Universal time. Not so long ago, the Journal de la Haute Horlogerie reminded us that Universal Time was born at the International Meridian Conference in Washington in 1884. This arbitrary time divides the earth into 24 zones measured from the prime meridian in Greenwich. At its stand in Basel, the American brand Ball showed footage of a steam train thundering along, a reminder to visitors that the brand was among those that helped coordinate America’s train schedules in the 19th century. The nation’s railroads stretch across four time zones, six including Alaska and Hawaii. The need to coincide arrivals and departures for connecting trains, and to allow trains to pass on what were then single tracks to arrive on time and, most importantly, safely, was one of the main reasons why Universal Time was adopted 124 years ago.
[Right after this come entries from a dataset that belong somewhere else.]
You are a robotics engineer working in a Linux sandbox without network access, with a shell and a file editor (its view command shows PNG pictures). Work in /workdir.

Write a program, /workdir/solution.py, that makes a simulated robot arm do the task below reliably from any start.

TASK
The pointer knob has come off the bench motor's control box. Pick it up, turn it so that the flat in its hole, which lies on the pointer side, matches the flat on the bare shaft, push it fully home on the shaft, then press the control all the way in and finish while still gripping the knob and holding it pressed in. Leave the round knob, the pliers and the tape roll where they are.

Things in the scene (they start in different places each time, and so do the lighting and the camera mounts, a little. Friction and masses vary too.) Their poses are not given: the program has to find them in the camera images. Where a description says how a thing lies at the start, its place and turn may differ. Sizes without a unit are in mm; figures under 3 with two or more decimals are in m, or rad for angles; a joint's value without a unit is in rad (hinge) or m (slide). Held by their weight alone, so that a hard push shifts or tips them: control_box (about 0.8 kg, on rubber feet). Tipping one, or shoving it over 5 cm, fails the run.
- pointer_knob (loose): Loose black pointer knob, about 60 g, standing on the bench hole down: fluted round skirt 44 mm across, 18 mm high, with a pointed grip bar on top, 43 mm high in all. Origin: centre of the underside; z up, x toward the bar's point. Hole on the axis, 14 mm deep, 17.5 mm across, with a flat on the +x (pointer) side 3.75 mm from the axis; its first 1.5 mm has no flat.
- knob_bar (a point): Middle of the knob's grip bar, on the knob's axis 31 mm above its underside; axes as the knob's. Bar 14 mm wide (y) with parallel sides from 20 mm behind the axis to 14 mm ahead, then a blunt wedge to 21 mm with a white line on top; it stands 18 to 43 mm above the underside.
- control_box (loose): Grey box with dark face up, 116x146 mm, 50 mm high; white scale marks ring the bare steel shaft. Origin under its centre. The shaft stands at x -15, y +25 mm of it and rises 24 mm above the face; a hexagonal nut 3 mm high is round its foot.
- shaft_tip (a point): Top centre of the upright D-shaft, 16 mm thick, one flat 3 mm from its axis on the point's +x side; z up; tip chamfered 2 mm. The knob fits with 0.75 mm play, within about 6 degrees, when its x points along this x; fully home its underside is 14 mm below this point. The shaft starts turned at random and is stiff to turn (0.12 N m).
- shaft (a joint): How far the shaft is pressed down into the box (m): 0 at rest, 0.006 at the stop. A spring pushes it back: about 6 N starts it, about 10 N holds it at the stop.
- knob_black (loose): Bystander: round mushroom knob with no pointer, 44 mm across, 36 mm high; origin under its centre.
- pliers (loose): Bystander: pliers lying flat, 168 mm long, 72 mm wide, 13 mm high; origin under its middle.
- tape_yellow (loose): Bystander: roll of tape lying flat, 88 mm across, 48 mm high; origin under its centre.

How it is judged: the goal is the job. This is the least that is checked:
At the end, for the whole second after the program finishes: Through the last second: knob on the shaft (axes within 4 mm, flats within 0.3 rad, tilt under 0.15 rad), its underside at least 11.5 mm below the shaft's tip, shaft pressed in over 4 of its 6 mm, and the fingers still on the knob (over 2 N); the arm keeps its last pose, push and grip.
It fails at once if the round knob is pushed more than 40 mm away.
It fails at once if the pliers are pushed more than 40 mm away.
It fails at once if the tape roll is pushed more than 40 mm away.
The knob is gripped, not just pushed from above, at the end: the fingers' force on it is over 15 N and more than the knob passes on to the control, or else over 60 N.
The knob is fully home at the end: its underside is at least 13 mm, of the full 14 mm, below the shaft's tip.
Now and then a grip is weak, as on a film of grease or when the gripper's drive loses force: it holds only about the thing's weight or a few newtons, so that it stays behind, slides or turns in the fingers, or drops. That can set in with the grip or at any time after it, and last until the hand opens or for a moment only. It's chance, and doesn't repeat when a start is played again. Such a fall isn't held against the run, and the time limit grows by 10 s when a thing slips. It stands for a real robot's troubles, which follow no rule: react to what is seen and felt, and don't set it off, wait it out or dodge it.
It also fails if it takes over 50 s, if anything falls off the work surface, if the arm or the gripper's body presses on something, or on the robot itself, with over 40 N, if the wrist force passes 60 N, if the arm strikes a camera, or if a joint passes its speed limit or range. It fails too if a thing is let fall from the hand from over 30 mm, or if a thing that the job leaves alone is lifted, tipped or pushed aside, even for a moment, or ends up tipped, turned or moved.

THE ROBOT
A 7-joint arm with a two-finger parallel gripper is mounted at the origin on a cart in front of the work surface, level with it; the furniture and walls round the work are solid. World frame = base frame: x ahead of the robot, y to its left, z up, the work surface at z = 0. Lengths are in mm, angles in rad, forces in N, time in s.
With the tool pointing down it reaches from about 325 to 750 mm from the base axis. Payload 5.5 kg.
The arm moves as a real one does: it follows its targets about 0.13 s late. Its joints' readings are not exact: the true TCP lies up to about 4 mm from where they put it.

1968 + 1. In 1968, while student uprisings were igniting Paris and soon other cities, the bosses at Seiko were putting the pressure on their engineers and technicians. So what if the Tokyo brand had just won the Geneva Observatory competition for the best mechanical chronometer? The head honchos at Seiko gave their teams just one year to come up with a revolutionary concept for an ultra-precise electronic watch that would measure time using a vibrating quartz crystal. Seiko’s engineers rose to the challenge, as the brand proudly reminded visitors to its stand in Basel. In 1969, the Japanese firm unveiled Astron, the world’s first quartz watch. Soon copied, this crystal-clear idea would shake the Swiss watch industry to the core. Of course it would bounce back, and how, but Seiko’s technological breakthroughs would prove decisive. Today they are commonplace not just in timekeeping but in mobile telephony, IT and digital photography too.

Zeitgeist. A company today must show its environmental colours and tell the world it cares about the future of the planet. The watch industry is no exception. At Baselworld, the main attraction on the Citizen stand was the brand’s Eco-Drive line, which uses solar cells behind the dial to charge the battery. Next stop ecological time.

Long time. On the subject of communication, this time at the SIHH in Geneva, Vacheron Constantin proved itself to be particularly inspired by calling on one of the 19th century’s most famous sons, Gustave Eiffel. Just to make clear that it wasn’t born yesterday, or with the latest fashionable concept, the Genevan Manufacture’s communication emphasised its 250-plus years of continued existence. One of its advertisements showed the Eiffel Tower in 1889, the year of its inauguration in Paris when Vacheron Constantin was already 134 years old! As time becomes more and more compressed, what better than to extol the virtues of longevity, synonymous with wisdom.

Deep in time. If time is the fourth dimension, then brands are busy incorporating the third dimension into their watches. Take Girard-Perregaux, whose Bi-Axial Tourbillon features concentric cages making multi-dimensional rotations. The tourbillon inside Jaeger-LeCoultre’s Reverso Gyrotourbillon 2 also moves in every direction inside a rotating cage. Cartier goes for the same 3D effect but in a big-screen version. A touch of the crown and the Santos Triple 100 reveals three different faces: a classic dial with 12 Roman numerals, a jewelled chequerboard and an engraved tiger face. If ever 1950s 3D cinema comes back into fashion, 2008 watches will be ready to roll!